Chef’s Tip 4 – new season butternut squash is very hard (October to December) and takes about 40 minutes to cook, after storage (April to August) it will cook in half the time.
Chef’s Tip 5 – this tastes better after 2 or 3 days in the fridge and after freezing (although the butternut squash does disintegrate with time) so make a good big batch early on in phase 1.
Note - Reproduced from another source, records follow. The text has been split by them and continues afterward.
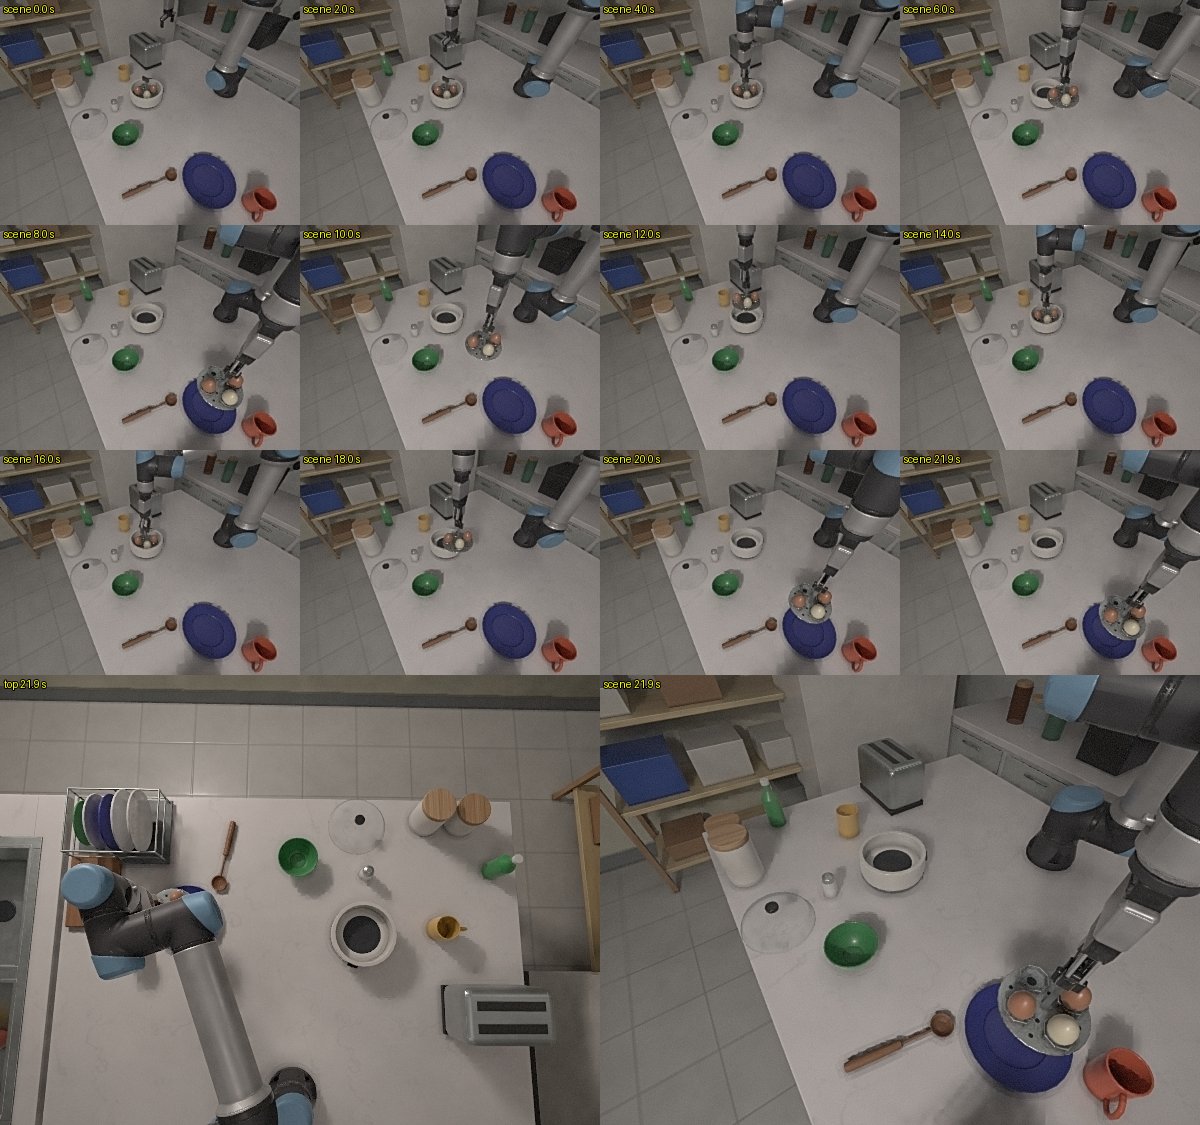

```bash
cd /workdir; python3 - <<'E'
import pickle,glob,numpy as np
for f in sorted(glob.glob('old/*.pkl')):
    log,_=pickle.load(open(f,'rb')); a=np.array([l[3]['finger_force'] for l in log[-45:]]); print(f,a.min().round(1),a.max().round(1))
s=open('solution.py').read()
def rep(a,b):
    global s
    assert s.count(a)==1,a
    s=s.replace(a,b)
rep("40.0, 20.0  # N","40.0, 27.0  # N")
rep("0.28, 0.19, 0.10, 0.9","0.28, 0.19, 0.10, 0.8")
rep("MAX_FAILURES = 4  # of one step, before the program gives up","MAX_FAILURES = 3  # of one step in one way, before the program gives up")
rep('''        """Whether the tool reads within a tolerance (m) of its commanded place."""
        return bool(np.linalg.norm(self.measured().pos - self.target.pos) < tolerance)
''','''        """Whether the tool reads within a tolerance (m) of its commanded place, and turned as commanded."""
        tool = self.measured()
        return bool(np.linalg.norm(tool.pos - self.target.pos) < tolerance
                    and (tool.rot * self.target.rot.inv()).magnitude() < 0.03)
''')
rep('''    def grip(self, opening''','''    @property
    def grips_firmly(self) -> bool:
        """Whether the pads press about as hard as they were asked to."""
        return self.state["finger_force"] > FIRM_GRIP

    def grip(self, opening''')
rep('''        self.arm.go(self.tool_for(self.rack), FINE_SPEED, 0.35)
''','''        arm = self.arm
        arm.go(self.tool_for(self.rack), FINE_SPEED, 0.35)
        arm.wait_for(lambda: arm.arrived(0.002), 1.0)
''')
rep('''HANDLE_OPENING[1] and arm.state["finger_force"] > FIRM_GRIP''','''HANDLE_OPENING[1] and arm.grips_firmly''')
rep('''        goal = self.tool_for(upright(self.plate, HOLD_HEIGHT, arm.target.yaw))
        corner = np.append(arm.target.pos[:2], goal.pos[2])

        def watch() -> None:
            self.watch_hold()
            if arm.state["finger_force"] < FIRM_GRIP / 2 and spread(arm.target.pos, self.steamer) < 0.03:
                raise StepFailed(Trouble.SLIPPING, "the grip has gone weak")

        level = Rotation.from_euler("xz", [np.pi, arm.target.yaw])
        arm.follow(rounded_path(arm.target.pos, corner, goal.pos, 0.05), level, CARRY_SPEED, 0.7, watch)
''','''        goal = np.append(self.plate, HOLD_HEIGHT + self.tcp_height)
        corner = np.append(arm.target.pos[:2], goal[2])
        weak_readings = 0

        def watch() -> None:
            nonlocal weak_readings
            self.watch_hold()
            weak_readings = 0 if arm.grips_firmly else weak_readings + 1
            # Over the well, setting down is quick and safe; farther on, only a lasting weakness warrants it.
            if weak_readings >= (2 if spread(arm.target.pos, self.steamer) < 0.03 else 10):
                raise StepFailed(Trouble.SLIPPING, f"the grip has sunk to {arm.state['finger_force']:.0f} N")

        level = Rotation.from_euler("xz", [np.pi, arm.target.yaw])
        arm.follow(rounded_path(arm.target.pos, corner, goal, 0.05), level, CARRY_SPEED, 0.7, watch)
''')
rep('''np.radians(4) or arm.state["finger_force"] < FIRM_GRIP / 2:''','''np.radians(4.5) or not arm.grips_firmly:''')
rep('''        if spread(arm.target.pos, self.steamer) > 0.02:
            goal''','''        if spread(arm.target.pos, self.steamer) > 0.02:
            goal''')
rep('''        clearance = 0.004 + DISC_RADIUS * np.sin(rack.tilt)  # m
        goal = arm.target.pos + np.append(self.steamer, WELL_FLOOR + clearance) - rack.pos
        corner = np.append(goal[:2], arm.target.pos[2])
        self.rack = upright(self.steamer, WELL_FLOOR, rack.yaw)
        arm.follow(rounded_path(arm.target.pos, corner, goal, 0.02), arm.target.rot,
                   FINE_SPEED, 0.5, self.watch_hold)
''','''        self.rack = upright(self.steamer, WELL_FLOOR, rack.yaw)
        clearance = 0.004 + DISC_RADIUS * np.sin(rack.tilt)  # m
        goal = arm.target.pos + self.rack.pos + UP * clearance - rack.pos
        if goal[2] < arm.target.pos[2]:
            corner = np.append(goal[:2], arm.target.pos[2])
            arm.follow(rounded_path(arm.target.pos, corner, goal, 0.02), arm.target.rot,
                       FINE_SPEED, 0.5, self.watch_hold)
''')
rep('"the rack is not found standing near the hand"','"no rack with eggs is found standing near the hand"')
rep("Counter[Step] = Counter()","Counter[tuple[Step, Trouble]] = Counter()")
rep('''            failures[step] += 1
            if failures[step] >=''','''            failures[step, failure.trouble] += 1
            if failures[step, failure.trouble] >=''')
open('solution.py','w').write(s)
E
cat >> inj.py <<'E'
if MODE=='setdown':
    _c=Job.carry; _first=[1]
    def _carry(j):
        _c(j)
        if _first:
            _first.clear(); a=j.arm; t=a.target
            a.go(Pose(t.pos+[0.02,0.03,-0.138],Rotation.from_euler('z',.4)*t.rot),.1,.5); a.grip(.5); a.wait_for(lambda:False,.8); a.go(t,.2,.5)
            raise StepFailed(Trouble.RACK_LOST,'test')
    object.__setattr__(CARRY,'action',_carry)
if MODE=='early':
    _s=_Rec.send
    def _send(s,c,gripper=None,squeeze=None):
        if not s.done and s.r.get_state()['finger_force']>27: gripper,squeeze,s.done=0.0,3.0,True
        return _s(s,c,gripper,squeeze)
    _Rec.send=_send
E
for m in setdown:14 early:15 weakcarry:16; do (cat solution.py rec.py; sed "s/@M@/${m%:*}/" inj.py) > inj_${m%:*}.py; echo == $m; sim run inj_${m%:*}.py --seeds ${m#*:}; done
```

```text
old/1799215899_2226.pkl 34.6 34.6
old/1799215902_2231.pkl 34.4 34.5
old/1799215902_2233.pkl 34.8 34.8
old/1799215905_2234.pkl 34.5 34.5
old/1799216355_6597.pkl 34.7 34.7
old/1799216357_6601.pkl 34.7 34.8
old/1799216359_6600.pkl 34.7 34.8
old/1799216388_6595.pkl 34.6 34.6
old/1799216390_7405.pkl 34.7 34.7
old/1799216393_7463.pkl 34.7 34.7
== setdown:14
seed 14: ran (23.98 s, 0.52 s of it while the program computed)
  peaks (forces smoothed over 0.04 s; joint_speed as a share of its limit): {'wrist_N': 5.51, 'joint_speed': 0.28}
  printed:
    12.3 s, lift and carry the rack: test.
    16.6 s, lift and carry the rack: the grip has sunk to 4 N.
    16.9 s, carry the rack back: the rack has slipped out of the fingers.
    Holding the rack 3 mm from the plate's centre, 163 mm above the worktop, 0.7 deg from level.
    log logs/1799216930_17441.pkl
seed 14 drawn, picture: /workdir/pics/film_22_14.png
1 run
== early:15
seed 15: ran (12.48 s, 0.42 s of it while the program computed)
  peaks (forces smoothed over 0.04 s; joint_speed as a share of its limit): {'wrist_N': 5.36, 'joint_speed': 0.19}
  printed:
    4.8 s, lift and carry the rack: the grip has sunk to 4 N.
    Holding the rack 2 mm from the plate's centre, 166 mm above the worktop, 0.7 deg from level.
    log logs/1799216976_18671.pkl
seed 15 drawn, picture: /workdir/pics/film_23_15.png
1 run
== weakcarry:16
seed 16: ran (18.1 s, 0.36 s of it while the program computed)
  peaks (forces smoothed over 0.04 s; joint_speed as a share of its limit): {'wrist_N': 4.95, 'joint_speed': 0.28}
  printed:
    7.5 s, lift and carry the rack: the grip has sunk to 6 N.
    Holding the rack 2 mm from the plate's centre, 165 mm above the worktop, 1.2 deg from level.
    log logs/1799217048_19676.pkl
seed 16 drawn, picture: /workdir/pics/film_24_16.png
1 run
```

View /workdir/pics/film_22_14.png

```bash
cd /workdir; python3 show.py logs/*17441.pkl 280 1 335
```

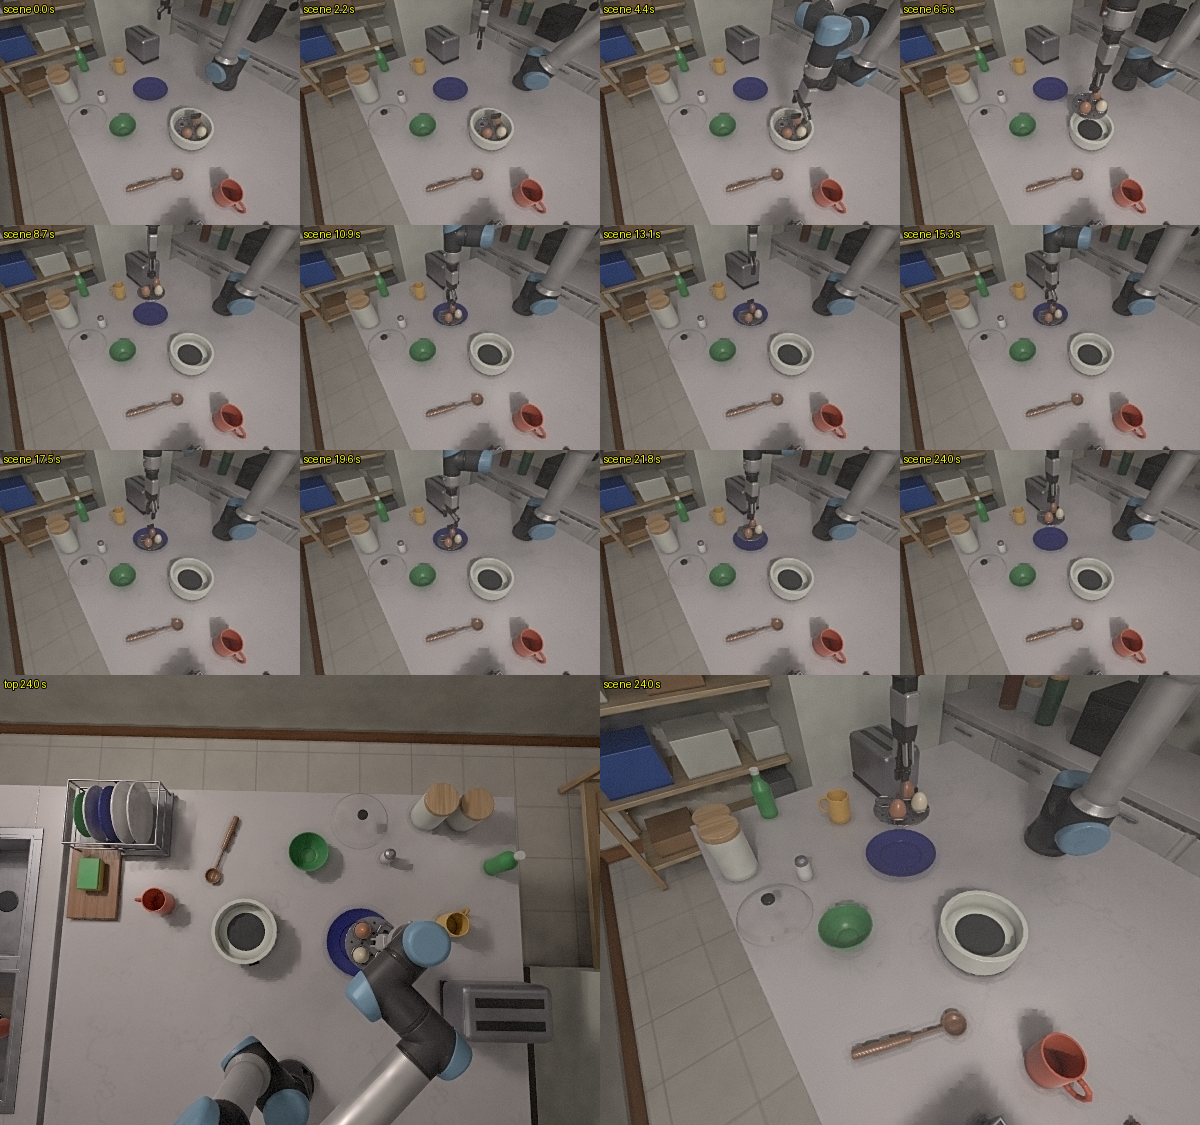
It is also great at room temperature for lunch out or cold as a snack if you are struggling (it is sweet and creamy and good for you which will probably hit the spot).
Serve with spiced rice and yoghurt accompaniment
For the spiced rice:
200g whole grain rice (dry weight – we used basmati)
1-tablespoon of olive oil (optional)
1 or 2-tablespoon cumin seeds
2-teaspoon ras el hanout (or curry powder or other spice)
1. Cook your whole grain rice a few minutes less than normal, drain and run under cold water, let dry for a few minutes.
2. Fry your rice without oil in a non-stick frying pan until nearly heated through.
3. Add the cumin seeds, spices and the olive oil if you are using it.
4. Fry for a couple more minutes until completely heated through.
Chef’s Tip 1 – Great for reheating yesterday’s rice
Chef’s Tip 2 – Great for entertaining – you don’t need to try and guess when you will want the main course and you won’t get distracted and end up with overcooked rice.
For the Phase 1 yoghurt accompaniment:
1 pot natural live yoghurt (full fat or low fat)
I teaspoon turmeric, paprika or other spices Stir
Stir and leave to infuse for at least an hour. It gets better with time so you can make enough for a few days and keep it in the fridge.